The following reflection was written by Najiva Timothee, who is an educator with the Girls Dig Deeper Initiative in Macon, Georgia. Timothee was part of the Pulitzer Center's 1619 Project Afterschool Partnership program during the 2022-23 school year, which culminated in partners facilitating activities that engaged students in learning about the legacy of enslavement and the contributions of Black Americans in their programs.
Girls Dig Deeper Initiative is a girls mentoring and youth development program. We provide mentorship to middle and high school girls ages 13-17. Some of the girls are rising seniors next year and are deciding the direction of their lives—whether to go to college or pick up a trade. As they navigate adolescence into adulthood, they are being exposed to toxic content on social media, and may lack positive role models and environments that are conducive to their growth. They are exposed to national and global issues of racial injustice, from police brutality and the stories of George Floyd and Breonna Taylor to protests against racial inequality to book bans currently happening all across the U.S. The girls are aware of all that is happening and they have thoughts and questions. We understand all these events are affecting our girls in different ways—mentally, emotionally, and socially.
Girls Dig Deeper gives girls a safe space to discuss their thoughts and feelings and provides a growth environment for them to learn and develop as leaders, to take responsibility for their lives. I believe as a mentor and community leader that The 1619 Project was necessary for the girls to gain an understanding of why the times of slavery are still affecting the lives of Black and brown people today, and why they have to be true to who they are (identity) and lead their lives well through positive actions despite all that is against them.

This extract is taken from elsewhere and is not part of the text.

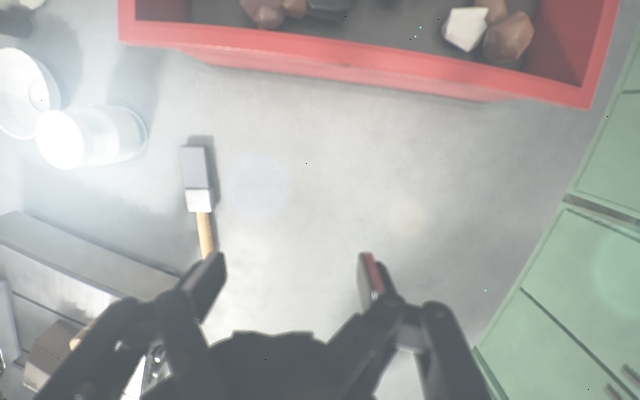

Girls Dig Deeper has a leadership development program, The Winners’ Mindset. The program helps youth girls to RISE UP and WIN regardless of the challenges and circumstances they face. I wanted to incorporate the teachings of The 1619 Project into this program because the long legacy of slavery is still a challenge affecting the lives of Black people today.
The session I facilitated was called “ I AM….BLACK HISTORY.” It included a brief introduction to The 1619 Project, independent reflection questions, group discussion, and a creative activity. The independent reflection questions are:
- What does Black history mean to me?
- What does legacy mean?
- What is considered to be a legacy of slavery in our communities or in the U.S.?
We also used the 1619 activity that guides students in reading an excerpt of "The Idea of America" by Nikole Hannah-Jones, a passage from the Declaration of Independence, and discussing how this document applies to their lives today.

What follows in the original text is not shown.